I don't know numpy, so here's a plain Python solution:

from collections import namedtuple

Rectangle = namedtuple("Rectangle", "top bottom left right")

def find_rectangles(arr):

    # Deeply copy the array so that it can be modified safely
    arr = [row[:] for row in arr]

    rectangles = []

    for top, row in enumerate(arr):
        start = 0

        # Look for rectangles whose top row is here
        while True:
            try:
                left = row.index(0, start)
            except ValueError:
                break

            # Set start to one past the last 0 in the contiguous line of 0s
            try:
                start = row.index(1, left)
            except ValueError:
                start = len(row)

            right = start - 1

            if (  # Width == 1
                  left == right or
                  # There are 0s above
                  top > 0 and not all(arr[top-1][left:right + 1])):
                continue

            bottom = top + 1
            while (bottom < len(arr) and
                   # No extra zeroes on the sides
                   (left == 0 or arr[bottom][left-1]) and
                   (right == len(row) - 1 or arr[bottom][right + 1]) and
                   # All zeroes in the row
                   not any(arr[bottom][left:right + 1])):
                bottom += 1

            # The loop ends when bottom has gone too far, so backtrack
            bottom -= 1

            if (  # Height == 1
                  bottom == top or
                  # There are 0s beneath
                  (bottom < len(arr) - 1 and
                   not all(arr[bottom + 1][left:right+1]))):
                continue

            rectangles.append(Rectangle(top, bottom, left, right))

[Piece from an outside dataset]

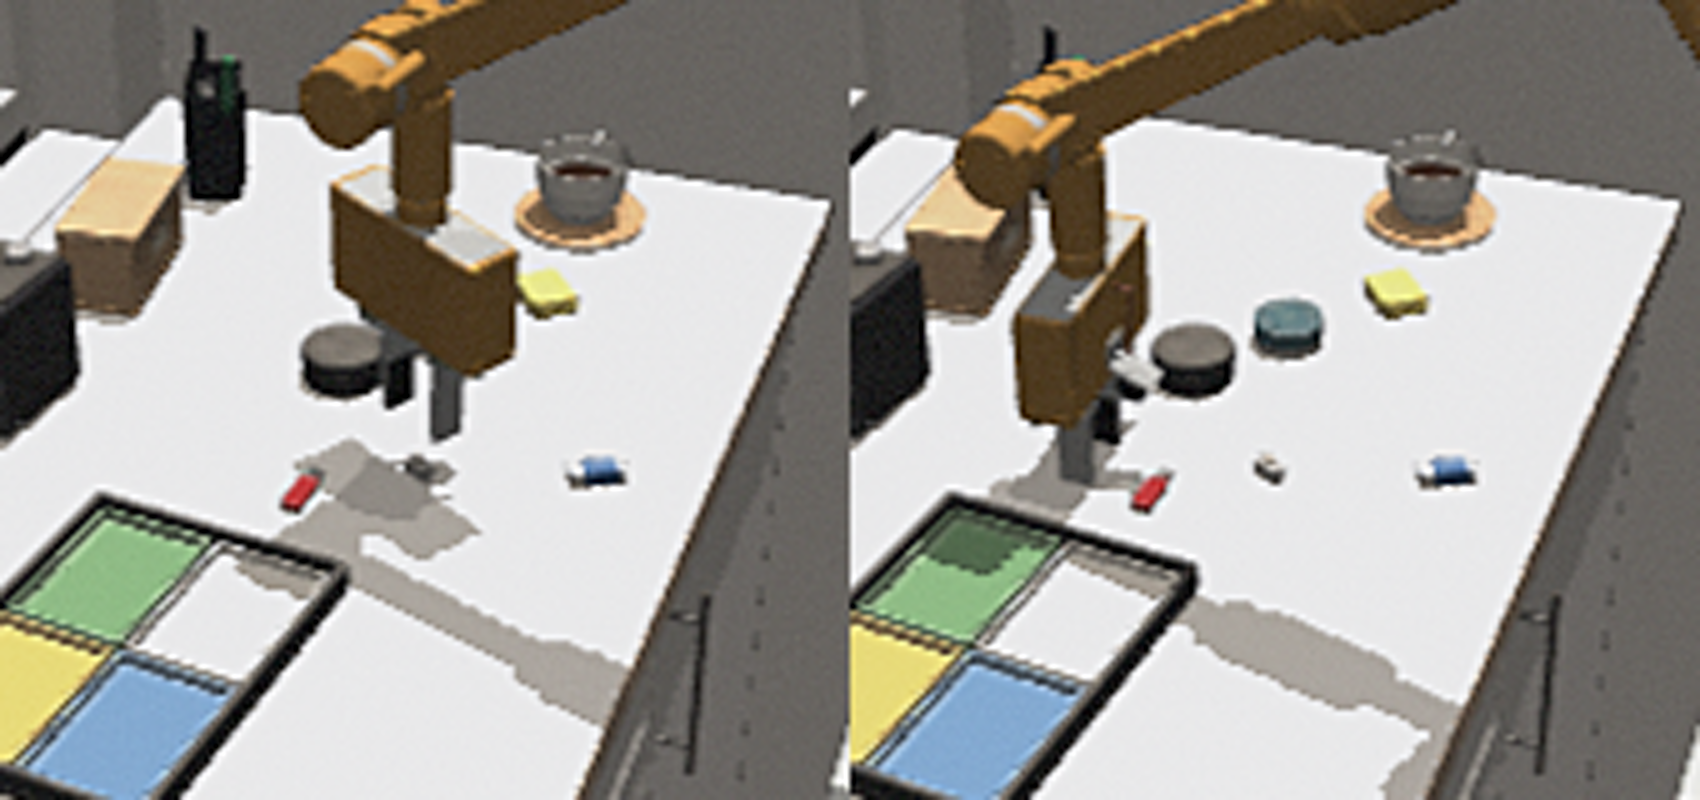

            # Remove the rectangle so that it doesn't affect future searches
            for i in range(top, bottom+1):
                arr[i][left:right+1] = [1] * (right + 1 - left)

    return rectangles

For the given input, the output is:

[Rectangle(top=2, bottom=3, left=3, right=5),
 Rectangle(top=5, bottom=6, left=3, right=4)]

This is correct because the comments indicate that the 'rectangle' on the right is not to be counted since there is an extra 0 sticking out. I suggest you add more test cases though.

I expect it to be reasonably fast since much of the low-level iteration is done with calls to index and any, so there's decent usage of C code even without the help of numpy.